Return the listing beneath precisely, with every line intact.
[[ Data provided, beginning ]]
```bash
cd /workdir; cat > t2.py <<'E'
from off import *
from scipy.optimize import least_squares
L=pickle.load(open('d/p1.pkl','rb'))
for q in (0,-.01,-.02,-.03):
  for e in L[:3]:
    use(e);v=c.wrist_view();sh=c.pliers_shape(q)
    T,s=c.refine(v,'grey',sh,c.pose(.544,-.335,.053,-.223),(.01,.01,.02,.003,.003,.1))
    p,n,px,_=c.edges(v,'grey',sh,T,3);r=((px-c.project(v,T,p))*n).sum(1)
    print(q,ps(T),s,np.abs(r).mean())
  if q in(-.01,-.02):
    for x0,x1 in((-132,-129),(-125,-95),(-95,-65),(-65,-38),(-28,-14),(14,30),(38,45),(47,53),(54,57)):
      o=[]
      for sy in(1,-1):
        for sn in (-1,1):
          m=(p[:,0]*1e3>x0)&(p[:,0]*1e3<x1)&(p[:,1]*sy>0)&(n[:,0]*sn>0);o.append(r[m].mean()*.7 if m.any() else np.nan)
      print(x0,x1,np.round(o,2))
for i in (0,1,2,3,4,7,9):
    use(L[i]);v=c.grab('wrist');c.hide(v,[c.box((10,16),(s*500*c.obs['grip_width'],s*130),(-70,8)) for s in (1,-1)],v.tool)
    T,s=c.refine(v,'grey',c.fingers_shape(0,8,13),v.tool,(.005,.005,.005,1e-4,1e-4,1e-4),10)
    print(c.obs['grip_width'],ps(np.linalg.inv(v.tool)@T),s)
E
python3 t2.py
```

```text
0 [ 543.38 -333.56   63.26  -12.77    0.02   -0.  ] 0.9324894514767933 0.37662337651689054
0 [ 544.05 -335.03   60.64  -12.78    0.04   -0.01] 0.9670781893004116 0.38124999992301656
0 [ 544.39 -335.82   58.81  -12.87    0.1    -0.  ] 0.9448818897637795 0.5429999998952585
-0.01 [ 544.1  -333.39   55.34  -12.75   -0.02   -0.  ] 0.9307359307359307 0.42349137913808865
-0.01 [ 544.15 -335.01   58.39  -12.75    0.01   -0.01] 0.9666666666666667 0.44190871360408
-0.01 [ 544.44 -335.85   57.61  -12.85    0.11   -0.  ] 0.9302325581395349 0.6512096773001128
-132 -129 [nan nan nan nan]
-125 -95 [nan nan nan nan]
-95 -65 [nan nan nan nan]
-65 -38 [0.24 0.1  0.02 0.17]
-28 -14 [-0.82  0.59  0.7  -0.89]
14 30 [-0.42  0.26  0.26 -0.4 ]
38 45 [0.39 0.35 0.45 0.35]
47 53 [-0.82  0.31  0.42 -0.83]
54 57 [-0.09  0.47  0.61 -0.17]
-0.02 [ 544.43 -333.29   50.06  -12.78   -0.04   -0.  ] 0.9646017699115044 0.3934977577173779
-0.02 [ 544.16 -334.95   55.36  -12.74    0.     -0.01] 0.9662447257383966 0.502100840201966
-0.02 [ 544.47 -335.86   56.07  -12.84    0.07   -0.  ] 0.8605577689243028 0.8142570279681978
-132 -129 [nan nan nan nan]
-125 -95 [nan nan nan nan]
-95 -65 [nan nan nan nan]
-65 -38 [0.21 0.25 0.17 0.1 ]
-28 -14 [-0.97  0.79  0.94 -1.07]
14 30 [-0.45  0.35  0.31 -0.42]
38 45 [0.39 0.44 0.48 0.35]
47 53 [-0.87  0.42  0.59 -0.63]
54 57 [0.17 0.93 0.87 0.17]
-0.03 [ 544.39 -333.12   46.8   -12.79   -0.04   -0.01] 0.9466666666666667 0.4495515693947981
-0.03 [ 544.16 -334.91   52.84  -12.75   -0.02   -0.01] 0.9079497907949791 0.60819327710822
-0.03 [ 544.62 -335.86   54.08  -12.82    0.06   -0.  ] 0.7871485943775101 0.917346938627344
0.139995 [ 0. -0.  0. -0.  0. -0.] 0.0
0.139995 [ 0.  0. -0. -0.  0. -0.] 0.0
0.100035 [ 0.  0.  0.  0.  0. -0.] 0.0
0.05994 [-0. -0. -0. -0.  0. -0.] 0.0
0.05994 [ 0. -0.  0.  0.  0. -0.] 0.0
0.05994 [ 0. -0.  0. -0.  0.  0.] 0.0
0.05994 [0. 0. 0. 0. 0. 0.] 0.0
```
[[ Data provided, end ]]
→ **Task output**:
```bash
cd /workdir; cat > t2.py <<'E'
from off import *
from scipy.optimize import least_squares
L=pickle.load(open('d/p1.pkl','rb'))
for q in (0,-.01,-.02,-.03):
  for e in L[:3]:
    use(e);v=c.wrist_view();sh=c.pliers_shape(q)
    T,s=c.refine(v,'grey',sh,c.pose(.544,-.335,.053,-.223),(.01,.01,.02,.003,.003,.1))
    p,n,px,_=c.edges(v,'grey',sh,T,3);r=((px-c.project(v,T,p))*n).sum(1)
    print(q,ps(T),s,np.abs(r).mean())
  if q in(-.01,-.02):
    for x0,x1 in((-132,-129),(-125,-95),(-95,-65),(-65,-38),(-28,-14),(14,30),(38,45),(47,53),(54,57)):
      o=[]
      for sy in(1,-1):
        for sn in (-1,1):
          m=(p[:,0]*1e3>x0)&(p[:,0]*1e3<x1)&(p[:,1]*sy>0)&(n[:,0]*sn>0);o.append(r[m].mean()*.7 if m.any() else np.nan)
      print(x0,x1,np.round(o,2))
for i in (0,1,2,3,4,7,9):
    use(L[i]);v=c.grab('wrist');c.hide(v,[c.box((10,16),(s*500*c.obs['grip_width'],s*130),(-70,8)) for s in (1,-1)],v.tool)
    T,s=c.refine(v,'grey',c.fingers_shape(0,8,13),v.tool,(.005,.005,.005,1e-4,1e-4,1e-4),10)
    print(c.obs['grip_width'],ps(np.linalg.inv(v.tool)@T),s)
E
python3 t2.py
```

```text
0 [ 543.38 -333.56   63.26  -12.77    0.02   -0.  ] 0.9324894514767933 0.37662337651689054
0 [ 544.05 -335.03   60.64  -12.78    0.04   -0.01] 0.9670781893004116 0.38124999992301656
0 [ 544.39 -335.82   58.81  -12.87    0.1    -0.  ] 0.9448818897637795 0.5429999998952585
-0.01 [ 544.1  -333.39   55.34  -12.75   -0.02   -0.  ] 0.9307359307359307 0.42349137913808865
-0.01 [ 544.15 -335.01   58.39  -12.75    0.01   -0.01] 0.9666666666666667 0.44190871360408
-0.01 [ 544.44 -335.85   57.61  -12.85    0.11   -0.  ] 0.9302325581395349 0.6512096773001128
-132 -129 [nan nan nan nan]
-125 -95 [nan nan nan nan]
-95 -65 [nan nan nan nan]
-65 -38 [0.24 0.1  0.02 0.17]
-28 -14 [-0.82  0.59  0.7  -0.89]
14 30 [-0.42  0.26  0.26 -0.4 ]
38 45 [0.39 0.35 0.45 0.35]
47 53 [-0.82  0.31  0.42 -0.83]
54 57 [-0.09  0.47  0.61 -0.17]
-0.02 [ 544.43 -333.29   50.06  -12.78   -0.04   -0.  ] 0.9646017699115044 0.3934977577173779
-0.02 [ 544.16 -334.95   55.36  -12.74    0.     -0.01] 0.9662447257383966 0.502100840201966
-0.02 [ 544.47 -335.86   56.07  -12.84    0.07   -0.  ] 0.8605577689243028 0.8142570279681978
-132 -129 [nan nan nan nan]
-125 -95 [nan nan nan nan]
-95 -65 [nan nan nan nan]
-65 -38 [0.21 0.25 0.17 0.1 ]
-28 -14 [-0.97  0.79  0.94 -1.07]
14 30 [-0.45  0.35  0.31 -0.42]
38 45 [0.39 0.44 0.48 0.35]
47 53 [-0.87  0.42  0.59 -0.63]
54 57 [0.17 0.93 0.87 0.17]
-0.03 [ 544.39 -333.12   46.8   -12.79   -0.04   -0.01] 0.9466666666666667 0.4495515693947981
-0.03 [ 544.16 -334.91   52.84  -12.75   -0.02   -0.01] 0.9079497907949791 0.60819327710822
-0.03 [ 544.62 -335.86   54.08  -12.82    0.06   -0.  ] 0.7871485943775101 0.917346938627344
0.139995 [ 0. -0.  0. -0.  0. -0.] 0.0
0.139995 [ 0.  0. -0. -0.  0. -0.] 0.0
0.100035 [ 0.  0.  0.  0.  0. -0.] 0.0
0.05994 [-0. -0. -0. -0.  0. -0.] 0.0
0.05994 [ 0. -0.  0.  0.  0. -0.] 0.0
0.05994 [ 0. -0.  0. -0.  0.  0.] 0.0
0.05994 [0. 0. 0. 0. 0. 0.] 0.0
```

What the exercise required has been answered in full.